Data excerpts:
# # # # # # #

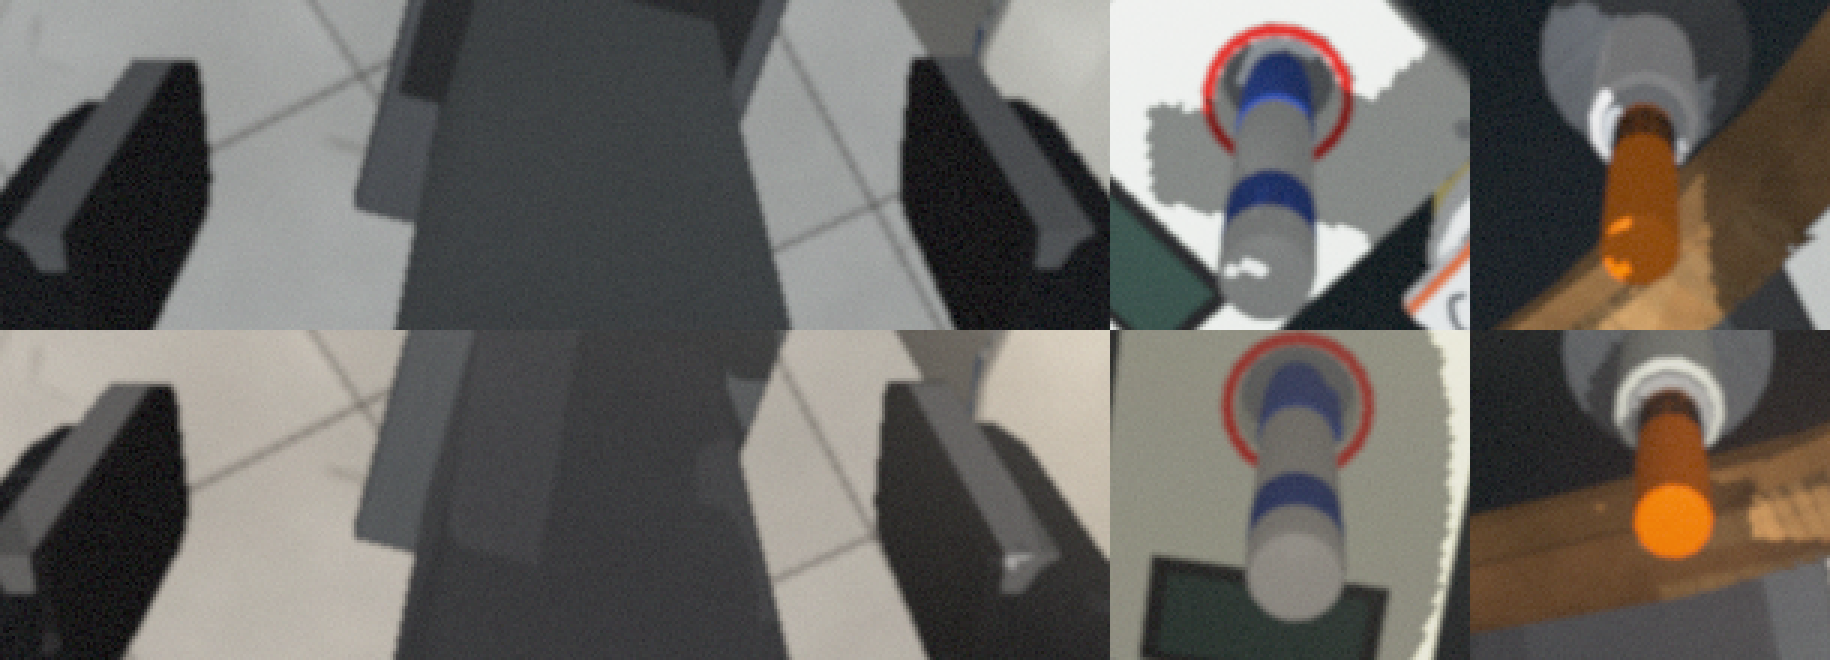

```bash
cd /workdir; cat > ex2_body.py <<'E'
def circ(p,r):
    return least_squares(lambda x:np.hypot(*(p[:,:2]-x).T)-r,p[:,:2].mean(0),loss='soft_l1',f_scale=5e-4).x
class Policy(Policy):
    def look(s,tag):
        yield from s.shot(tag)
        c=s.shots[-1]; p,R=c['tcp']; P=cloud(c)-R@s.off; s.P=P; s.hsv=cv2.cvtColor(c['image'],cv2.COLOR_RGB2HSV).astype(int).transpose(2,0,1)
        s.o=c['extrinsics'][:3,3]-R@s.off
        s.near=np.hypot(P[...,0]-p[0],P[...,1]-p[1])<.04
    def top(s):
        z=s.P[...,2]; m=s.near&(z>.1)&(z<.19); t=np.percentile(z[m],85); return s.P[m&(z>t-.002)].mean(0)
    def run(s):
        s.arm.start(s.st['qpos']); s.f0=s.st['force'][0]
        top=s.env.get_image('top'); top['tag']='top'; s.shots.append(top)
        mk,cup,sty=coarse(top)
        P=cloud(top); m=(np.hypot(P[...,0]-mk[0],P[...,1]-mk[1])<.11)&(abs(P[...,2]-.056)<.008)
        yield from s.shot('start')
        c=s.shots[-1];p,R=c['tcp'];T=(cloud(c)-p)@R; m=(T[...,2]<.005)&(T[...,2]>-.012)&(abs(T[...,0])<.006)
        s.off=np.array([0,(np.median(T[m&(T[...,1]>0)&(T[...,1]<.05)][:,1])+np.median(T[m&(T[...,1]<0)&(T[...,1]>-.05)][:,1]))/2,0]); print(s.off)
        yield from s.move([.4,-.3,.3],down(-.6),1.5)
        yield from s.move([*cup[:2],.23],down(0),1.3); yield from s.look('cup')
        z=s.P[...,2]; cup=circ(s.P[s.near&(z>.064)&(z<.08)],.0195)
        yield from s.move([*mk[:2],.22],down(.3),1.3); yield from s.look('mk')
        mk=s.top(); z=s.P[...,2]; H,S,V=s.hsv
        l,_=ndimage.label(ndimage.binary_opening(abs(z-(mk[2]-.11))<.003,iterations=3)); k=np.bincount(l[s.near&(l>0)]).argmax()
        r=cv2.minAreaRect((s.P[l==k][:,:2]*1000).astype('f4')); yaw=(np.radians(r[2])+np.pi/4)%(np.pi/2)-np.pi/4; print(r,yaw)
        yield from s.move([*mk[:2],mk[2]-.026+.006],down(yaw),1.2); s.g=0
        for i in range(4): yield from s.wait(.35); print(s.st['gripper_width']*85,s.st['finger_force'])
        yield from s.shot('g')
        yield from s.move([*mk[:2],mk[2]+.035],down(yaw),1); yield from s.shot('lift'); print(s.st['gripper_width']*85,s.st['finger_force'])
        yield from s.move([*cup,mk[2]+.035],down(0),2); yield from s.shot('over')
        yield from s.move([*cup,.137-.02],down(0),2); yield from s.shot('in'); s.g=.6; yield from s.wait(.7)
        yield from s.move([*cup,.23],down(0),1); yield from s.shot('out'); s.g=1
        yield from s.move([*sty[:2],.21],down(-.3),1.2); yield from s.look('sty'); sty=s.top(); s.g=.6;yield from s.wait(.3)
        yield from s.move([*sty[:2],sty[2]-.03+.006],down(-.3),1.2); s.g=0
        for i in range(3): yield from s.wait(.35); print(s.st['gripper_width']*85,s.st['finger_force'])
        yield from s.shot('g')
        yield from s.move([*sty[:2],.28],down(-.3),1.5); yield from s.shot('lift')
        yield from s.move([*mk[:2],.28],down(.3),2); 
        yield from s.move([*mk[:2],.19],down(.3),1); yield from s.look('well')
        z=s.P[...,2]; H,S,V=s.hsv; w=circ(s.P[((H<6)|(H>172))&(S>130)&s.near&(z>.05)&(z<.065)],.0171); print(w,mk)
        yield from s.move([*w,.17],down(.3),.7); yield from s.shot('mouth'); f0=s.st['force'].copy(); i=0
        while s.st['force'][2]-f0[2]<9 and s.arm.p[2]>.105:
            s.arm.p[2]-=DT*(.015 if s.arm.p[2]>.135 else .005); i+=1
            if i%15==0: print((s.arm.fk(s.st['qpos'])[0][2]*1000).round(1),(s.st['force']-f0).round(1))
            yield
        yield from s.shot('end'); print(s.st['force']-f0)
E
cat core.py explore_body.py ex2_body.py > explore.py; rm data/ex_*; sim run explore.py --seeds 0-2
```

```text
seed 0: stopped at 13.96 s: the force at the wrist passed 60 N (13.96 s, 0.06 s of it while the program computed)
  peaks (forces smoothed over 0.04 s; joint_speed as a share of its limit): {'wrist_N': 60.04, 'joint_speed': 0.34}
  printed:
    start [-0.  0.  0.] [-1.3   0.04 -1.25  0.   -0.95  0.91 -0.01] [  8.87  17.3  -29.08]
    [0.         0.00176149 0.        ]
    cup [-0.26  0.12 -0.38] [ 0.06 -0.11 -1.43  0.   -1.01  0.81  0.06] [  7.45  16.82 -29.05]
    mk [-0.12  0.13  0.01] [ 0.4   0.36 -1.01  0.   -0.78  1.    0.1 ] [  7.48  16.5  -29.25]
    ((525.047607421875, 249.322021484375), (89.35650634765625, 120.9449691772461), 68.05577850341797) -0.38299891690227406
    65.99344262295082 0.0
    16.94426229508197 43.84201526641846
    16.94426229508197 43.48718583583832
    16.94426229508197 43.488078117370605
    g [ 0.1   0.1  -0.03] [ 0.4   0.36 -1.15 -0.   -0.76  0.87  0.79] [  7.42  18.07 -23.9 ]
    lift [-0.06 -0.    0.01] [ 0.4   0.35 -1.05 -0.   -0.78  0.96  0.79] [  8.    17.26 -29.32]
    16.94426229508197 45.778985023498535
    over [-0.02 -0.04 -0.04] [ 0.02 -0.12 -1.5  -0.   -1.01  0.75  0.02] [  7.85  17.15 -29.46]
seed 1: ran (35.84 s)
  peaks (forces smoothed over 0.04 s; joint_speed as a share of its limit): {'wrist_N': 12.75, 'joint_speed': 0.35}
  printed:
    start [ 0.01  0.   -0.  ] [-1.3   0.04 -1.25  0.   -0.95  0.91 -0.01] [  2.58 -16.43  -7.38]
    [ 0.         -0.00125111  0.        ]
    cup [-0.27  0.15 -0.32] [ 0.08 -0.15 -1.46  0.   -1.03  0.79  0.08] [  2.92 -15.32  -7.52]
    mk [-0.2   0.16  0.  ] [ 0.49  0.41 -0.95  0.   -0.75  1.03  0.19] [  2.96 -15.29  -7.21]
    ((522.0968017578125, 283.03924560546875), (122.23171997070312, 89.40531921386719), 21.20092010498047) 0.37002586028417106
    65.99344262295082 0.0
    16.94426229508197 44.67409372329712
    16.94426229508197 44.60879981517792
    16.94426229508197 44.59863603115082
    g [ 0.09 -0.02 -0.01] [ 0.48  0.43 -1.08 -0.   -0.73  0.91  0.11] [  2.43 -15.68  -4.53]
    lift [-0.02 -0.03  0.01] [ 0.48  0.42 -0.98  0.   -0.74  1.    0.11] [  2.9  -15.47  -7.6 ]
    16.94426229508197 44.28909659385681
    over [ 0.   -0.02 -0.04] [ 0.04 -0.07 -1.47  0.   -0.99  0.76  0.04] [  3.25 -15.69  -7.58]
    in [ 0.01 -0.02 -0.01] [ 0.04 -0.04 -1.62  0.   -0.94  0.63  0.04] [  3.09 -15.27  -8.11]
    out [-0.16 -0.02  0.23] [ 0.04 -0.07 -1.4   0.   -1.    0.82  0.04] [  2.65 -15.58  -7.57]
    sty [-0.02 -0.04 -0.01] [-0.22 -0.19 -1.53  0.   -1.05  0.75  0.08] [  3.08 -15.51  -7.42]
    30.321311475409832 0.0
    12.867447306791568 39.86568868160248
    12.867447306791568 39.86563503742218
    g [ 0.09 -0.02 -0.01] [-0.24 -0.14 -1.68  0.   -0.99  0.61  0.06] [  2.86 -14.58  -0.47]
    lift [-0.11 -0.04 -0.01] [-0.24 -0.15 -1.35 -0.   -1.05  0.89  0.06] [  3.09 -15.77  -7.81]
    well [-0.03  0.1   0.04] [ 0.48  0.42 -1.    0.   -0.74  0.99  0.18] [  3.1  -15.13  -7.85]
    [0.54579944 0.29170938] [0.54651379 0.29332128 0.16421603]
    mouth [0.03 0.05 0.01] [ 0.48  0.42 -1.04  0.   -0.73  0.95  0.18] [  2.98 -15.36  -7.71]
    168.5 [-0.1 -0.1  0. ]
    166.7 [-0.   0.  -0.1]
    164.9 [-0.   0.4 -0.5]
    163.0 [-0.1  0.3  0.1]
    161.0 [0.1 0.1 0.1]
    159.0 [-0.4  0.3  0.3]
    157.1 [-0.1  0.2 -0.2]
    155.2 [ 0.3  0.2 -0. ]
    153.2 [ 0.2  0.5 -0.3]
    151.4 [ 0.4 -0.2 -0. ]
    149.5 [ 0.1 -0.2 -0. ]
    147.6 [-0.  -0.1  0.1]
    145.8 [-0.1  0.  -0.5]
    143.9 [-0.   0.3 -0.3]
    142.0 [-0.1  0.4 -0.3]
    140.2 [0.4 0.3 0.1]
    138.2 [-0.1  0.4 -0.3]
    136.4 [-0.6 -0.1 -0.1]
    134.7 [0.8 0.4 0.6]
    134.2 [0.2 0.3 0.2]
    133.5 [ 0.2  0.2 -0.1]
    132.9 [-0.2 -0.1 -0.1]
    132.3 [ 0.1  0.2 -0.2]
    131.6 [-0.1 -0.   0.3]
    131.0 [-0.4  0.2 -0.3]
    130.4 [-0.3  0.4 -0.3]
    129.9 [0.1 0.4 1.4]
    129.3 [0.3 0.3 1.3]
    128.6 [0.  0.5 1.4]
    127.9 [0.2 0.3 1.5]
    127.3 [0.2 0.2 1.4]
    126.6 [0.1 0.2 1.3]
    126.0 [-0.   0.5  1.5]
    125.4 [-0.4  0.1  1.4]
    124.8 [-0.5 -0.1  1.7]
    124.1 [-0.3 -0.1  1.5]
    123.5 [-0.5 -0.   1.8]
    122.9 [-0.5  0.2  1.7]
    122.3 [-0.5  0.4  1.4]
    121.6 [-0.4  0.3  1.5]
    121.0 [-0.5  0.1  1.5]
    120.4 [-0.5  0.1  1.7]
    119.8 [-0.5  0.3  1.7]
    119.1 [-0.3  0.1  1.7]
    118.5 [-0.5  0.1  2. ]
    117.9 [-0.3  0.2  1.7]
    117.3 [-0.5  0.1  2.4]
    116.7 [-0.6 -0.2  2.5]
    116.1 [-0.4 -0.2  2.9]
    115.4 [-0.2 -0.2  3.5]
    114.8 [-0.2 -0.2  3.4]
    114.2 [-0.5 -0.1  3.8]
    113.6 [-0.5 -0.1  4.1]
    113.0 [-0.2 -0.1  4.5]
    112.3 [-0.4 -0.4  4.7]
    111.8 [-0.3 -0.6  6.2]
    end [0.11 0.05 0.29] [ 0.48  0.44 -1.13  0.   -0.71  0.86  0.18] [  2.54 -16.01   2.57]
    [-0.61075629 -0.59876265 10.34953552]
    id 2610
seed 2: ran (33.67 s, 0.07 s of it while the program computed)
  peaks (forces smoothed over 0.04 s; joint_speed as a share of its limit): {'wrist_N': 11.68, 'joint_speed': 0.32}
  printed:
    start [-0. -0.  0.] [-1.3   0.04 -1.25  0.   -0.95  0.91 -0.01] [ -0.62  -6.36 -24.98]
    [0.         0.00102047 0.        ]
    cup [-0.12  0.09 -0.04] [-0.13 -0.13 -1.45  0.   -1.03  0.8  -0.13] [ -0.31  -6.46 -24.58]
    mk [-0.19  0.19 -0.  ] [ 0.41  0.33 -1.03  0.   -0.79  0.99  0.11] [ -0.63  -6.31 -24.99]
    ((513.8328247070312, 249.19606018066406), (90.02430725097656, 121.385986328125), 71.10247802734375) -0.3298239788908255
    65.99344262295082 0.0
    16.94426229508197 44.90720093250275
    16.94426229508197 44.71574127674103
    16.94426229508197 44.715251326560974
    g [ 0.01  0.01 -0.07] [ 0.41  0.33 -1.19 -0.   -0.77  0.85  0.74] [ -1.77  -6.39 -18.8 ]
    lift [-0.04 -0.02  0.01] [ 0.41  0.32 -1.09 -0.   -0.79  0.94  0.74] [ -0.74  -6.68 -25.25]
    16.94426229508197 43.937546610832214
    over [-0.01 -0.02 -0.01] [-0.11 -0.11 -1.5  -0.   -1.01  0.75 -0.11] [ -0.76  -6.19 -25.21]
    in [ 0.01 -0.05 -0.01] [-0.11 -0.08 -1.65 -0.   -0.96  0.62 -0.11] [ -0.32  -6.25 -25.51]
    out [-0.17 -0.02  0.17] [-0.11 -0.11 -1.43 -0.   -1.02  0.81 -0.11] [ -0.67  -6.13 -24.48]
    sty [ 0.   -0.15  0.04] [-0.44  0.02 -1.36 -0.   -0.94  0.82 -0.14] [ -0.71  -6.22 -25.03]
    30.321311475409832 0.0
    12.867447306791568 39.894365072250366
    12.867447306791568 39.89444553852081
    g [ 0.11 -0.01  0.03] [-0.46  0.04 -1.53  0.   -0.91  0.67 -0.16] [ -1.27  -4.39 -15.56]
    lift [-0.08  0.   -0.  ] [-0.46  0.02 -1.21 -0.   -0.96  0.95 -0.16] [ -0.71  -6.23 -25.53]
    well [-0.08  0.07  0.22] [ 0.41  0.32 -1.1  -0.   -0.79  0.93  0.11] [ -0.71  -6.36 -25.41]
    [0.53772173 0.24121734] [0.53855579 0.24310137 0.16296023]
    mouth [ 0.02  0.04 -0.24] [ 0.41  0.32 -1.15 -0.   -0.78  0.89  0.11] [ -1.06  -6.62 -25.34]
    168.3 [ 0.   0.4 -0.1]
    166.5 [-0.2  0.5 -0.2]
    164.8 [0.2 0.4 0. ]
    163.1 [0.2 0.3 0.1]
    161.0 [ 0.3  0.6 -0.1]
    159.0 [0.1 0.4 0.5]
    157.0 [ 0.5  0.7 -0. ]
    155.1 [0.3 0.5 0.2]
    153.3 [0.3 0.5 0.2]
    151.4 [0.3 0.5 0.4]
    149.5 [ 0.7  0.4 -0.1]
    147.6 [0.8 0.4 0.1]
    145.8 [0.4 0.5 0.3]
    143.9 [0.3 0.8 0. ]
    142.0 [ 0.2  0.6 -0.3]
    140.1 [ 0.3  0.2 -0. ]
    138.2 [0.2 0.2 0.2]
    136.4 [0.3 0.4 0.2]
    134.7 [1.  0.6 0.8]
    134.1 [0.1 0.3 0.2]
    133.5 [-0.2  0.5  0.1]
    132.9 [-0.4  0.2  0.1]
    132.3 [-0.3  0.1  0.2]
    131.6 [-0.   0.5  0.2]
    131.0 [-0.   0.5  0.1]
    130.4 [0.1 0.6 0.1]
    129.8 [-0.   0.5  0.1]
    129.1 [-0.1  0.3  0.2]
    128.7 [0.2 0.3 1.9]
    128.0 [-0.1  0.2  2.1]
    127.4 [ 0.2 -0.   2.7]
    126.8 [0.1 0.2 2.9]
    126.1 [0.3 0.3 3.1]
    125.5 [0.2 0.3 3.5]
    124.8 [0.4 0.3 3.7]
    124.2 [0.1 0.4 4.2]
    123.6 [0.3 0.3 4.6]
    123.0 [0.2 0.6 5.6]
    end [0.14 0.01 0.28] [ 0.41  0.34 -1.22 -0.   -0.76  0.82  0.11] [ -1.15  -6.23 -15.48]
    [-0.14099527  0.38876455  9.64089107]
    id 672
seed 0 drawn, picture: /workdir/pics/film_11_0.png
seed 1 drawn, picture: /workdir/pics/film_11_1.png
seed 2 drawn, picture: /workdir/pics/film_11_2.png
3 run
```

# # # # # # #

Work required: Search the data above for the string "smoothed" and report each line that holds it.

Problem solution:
  peaks (forces smoothed over 0.04 s; joint_speed as a share of its limit): {'wrist_N': 60.04, 'joint_speed': 0.34}
  peaks (forces smoothed over 0.04 s; joint_speed as a share of its limit): {'wrist_N': 12.75, 'joint_speed': 0.35}
  peaks (forces smoothed over 0.04 s; joint_speed as a share of its limit): {'wrist_N': 11.68, 'joint_speed': 0.32}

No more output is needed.